The Paradox of Anti-Inductive Dice
Summer Eldridge, Ivo David de Oliveira, Yogev Shpilman
TL;DR
This paper identifies anti-inductive dice, where the dominance relation between two dice over k independent rolls can invert non-monotonically, and formalizes the concept with the David vs Goliath example. Using Edgeworth-type expansions and a careful analysis of the difference die Δ, the authors prove that D[k] ≻ G[k] only at k = 4, despite Goliath leading for all other k, and they provide a computational framework to map and visualize transient dominance for low-dimensional dice spaces. They show that even small dice (3- and 4-sided) exhibit intricate, fractal-like regions of dominance when considering sums, and they identify families of 5-sided dice with arbitrarily late inversions, suggesting deeply rich transient behavior beyond limiting results. The work combines exact probabilistic tools with brute-force exploration to reveal a surprisingly complex landscape of dominance that challenges conventional transitivity assumptions in dice and probability.
Abstract
We identify a new type of paradoxical behavior in dice, where the sum of independent rolls produces a deceptive sequence of dominance relations.
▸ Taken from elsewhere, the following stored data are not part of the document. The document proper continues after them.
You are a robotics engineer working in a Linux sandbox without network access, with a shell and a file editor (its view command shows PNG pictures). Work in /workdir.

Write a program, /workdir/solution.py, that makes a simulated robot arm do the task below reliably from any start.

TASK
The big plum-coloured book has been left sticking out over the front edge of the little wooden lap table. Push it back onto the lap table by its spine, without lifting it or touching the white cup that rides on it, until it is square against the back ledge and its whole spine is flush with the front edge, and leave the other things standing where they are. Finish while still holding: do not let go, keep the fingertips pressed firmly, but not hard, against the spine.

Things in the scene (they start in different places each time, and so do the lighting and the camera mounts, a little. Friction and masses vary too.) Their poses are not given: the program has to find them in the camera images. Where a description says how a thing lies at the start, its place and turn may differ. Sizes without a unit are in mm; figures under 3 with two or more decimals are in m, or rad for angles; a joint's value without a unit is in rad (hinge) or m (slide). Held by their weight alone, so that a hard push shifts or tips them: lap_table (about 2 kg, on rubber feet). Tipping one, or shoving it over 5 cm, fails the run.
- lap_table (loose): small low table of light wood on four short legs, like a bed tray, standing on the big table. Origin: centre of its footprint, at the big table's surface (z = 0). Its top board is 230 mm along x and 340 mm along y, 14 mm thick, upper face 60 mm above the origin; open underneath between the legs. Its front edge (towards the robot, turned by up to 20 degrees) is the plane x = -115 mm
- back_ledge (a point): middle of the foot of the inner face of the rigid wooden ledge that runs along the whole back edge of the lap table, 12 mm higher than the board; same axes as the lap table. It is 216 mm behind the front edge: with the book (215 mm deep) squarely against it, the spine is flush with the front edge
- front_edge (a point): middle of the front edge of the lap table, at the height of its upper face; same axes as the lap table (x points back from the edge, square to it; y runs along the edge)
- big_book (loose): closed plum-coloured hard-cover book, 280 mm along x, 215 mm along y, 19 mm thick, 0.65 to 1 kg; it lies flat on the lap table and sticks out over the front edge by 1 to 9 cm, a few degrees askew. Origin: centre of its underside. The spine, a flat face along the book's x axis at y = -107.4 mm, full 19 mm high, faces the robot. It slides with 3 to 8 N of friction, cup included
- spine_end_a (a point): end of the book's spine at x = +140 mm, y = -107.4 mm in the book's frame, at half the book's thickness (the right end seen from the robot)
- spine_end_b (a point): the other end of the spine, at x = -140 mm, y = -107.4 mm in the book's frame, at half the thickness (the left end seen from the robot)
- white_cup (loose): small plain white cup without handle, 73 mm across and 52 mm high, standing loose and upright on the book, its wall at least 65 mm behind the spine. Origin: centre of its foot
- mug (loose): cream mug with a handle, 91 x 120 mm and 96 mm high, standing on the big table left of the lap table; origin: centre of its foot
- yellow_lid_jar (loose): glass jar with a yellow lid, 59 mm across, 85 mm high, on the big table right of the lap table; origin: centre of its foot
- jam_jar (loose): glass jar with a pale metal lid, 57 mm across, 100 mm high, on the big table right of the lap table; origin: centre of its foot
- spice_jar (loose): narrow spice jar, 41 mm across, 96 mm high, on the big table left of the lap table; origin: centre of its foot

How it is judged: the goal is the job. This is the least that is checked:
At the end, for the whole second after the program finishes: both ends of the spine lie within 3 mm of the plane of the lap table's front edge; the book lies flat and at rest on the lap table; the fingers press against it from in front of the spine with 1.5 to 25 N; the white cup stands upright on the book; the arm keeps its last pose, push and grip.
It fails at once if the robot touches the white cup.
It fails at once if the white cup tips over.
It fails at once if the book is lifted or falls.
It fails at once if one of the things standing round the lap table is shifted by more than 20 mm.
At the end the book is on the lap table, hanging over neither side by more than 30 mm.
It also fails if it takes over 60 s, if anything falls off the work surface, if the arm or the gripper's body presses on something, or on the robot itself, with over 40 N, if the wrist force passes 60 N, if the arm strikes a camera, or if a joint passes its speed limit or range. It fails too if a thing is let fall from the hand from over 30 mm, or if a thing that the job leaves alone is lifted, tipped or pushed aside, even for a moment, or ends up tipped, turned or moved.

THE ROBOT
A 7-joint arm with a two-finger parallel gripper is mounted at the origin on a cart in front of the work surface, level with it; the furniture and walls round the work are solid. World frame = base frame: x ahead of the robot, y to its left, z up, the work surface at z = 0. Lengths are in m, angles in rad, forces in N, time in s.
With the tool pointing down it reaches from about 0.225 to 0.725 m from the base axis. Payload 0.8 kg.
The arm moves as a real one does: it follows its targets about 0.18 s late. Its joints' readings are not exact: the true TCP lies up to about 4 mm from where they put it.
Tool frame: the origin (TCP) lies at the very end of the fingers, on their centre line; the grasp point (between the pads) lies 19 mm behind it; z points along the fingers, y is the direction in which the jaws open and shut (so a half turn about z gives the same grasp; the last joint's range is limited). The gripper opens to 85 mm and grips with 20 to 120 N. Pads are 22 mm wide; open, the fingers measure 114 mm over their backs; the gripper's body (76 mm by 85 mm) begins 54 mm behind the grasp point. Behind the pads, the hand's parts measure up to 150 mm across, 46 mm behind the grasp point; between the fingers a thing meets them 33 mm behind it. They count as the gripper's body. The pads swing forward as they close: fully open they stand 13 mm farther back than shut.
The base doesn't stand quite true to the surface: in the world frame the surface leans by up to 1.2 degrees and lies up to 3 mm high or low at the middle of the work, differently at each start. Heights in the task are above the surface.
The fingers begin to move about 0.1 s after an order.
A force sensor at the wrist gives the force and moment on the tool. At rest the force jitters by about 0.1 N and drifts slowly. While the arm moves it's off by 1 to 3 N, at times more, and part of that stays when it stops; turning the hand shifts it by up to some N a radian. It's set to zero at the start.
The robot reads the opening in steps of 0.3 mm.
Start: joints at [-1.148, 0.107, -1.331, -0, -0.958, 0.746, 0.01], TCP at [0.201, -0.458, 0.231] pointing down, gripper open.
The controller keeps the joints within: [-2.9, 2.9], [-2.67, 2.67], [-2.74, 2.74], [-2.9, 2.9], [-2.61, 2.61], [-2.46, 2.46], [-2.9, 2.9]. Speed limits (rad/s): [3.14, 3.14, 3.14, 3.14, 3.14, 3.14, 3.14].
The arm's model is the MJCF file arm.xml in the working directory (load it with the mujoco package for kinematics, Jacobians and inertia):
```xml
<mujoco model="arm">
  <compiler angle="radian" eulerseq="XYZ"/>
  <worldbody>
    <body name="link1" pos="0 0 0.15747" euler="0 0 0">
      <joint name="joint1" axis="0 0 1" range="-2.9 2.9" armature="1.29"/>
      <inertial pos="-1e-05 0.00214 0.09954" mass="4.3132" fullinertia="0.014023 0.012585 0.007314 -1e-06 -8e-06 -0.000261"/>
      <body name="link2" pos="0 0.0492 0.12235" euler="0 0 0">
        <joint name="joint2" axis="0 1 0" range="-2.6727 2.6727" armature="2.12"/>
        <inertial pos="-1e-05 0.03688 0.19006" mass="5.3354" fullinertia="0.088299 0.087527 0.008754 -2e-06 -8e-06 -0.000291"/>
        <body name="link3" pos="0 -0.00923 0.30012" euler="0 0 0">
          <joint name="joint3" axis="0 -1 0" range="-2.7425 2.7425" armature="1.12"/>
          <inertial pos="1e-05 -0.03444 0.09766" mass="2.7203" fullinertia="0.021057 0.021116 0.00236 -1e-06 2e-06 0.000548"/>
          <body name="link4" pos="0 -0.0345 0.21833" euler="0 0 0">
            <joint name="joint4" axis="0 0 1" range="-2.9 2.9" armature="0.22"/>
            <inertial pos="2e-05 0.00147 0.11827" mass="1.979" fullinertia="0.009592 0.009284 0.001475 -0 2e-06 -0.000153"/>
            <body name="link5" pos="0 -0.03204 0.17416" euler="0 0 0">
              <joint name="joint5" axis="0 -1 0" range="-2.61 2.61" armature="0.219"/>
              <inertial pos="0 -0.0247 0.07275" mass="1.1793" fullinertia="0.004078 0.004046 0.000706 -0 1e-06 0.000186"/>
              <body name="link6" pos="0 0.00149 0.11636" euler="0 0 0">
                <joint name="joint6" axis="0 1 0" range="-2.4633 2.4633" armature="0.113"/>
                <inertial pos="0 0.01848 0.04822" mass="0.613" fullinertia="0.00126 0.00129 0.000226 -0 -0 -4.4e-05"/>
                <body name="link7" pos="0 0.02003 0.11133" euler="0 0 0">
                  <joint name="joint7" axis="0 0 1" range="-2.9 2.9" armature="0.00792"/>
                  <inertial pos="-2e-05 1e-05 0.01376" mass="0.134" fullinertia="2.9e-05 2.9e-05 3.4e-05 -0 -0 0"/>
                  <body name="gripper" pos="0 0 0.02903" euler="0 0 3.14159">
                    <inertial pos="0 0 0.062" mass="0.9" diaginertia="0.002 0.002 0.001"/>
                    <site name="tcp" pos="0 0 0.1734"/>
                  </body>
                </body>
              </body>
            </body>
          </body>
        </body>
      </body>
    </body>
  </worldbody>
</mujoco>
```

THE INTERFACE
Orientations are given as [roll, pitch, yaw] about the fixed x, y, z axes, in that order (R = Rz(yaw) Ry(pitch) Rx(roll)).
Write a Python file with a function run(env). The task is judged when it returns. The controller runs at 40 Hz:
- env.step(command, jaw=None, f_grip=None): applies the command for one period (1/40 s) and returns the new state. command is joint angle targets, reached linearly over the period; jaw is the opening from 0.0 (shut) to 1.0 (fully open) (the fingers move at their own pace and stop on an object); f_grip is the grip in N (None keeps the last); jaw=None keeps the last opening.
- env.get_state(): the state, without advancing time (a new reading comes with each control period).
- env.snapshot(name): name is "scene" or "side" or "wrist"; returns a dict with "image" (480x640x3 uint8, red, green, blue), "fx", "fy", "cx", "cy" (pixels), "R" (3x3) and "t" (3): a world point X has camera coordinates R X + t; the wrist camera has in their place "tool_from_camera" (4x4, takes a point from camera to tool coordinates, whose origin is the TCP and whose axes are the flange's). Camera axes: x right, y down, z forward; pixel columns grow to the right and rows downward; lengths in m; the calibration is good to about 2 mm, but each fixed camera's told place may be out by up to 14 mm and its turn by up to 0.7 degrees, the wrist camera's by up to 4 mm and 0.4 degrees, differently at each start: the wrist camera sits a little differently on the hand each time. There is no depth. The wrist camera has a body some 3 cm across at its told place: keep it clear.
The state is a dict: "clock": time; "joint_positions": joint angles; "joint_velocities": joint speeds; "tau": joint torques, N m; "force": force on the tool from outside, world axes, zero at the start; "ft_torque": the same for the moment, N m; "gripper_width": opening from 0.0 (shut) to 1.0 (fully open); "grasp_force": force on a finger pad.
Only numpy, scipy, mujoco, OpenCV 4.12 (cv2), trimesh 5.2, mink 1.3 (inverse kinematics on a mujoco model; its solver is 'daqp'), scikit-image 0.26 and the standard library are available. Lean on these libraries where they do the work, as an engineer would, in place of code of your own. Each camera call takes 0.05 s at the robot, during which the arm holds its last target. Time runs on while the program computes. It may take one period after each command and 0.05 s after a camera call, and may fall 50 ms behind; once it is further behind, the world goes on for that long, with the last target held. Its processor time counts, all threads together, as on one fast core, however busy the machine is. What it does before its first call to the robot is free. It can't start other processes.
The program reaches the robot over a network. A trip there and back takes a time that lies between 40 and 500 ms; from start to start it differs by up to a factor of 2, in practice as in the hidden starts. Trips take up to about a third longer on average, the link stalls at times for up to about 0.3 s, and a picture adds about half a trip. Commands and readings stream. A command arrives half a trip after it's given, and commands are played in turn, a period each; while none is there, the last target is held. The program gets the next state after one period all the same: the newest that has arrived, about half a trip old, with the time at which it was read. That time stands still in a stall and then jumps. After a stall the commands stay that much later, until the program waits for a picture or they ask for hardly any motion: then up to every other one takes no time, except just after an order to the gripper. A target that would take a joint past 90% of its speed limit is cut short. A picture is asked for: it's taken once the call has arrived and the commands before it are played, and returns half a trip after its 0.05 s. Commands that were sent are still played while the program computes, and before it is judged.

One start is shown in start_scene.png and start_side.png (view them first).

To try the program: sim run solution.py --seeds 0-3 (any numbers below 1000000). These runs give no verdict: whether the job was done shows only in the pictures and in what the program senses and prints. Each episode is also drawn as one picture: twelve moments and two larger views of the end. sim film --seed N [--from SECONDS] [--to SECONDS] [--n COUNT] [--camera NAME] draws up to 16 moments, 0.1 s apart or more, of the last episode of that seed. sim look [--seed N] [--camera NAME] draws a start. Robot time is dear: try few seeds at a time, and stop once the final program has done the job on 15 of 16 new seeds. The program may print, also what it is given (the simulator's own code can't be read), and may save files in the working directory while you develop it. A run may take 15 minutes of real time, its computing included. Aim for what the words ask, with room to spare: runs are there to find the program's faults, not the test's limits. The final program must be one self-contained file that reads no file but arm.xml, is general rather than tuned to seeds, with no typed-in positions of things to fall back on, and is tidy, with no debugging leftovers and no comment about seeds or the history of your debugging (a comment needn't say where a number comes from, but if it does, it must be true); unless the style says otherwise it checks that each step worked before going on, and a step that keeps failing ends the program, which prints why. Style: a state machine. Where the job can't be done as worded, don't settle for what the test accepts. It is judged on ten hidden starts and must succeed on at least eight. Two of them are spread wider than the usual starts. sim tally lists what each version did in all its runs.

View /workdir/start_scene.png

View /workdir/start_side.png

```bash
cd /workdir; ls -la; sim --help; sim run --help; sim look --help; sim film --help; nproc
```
We call these ``anti-inductive dice". Consider a game with two players and two non-identical dice. Each rolls their die $k$ times, adding the results, and the player with the highest sum wins. For each $k$, this induces a dominance relation between dice, with $A[k]\succ B[k]$ if $A$ is more likely than $B$ to win after $k$ rolls, and vice versa. For certain classes of dice, the limiting behavior of these relations is well-established in the literature, but the transient behavior, the subject of this paper, is less well-understood. This transient behavior, even for dice with only 4 faces, contains an immensely rich parameter space with fractal-like behavior.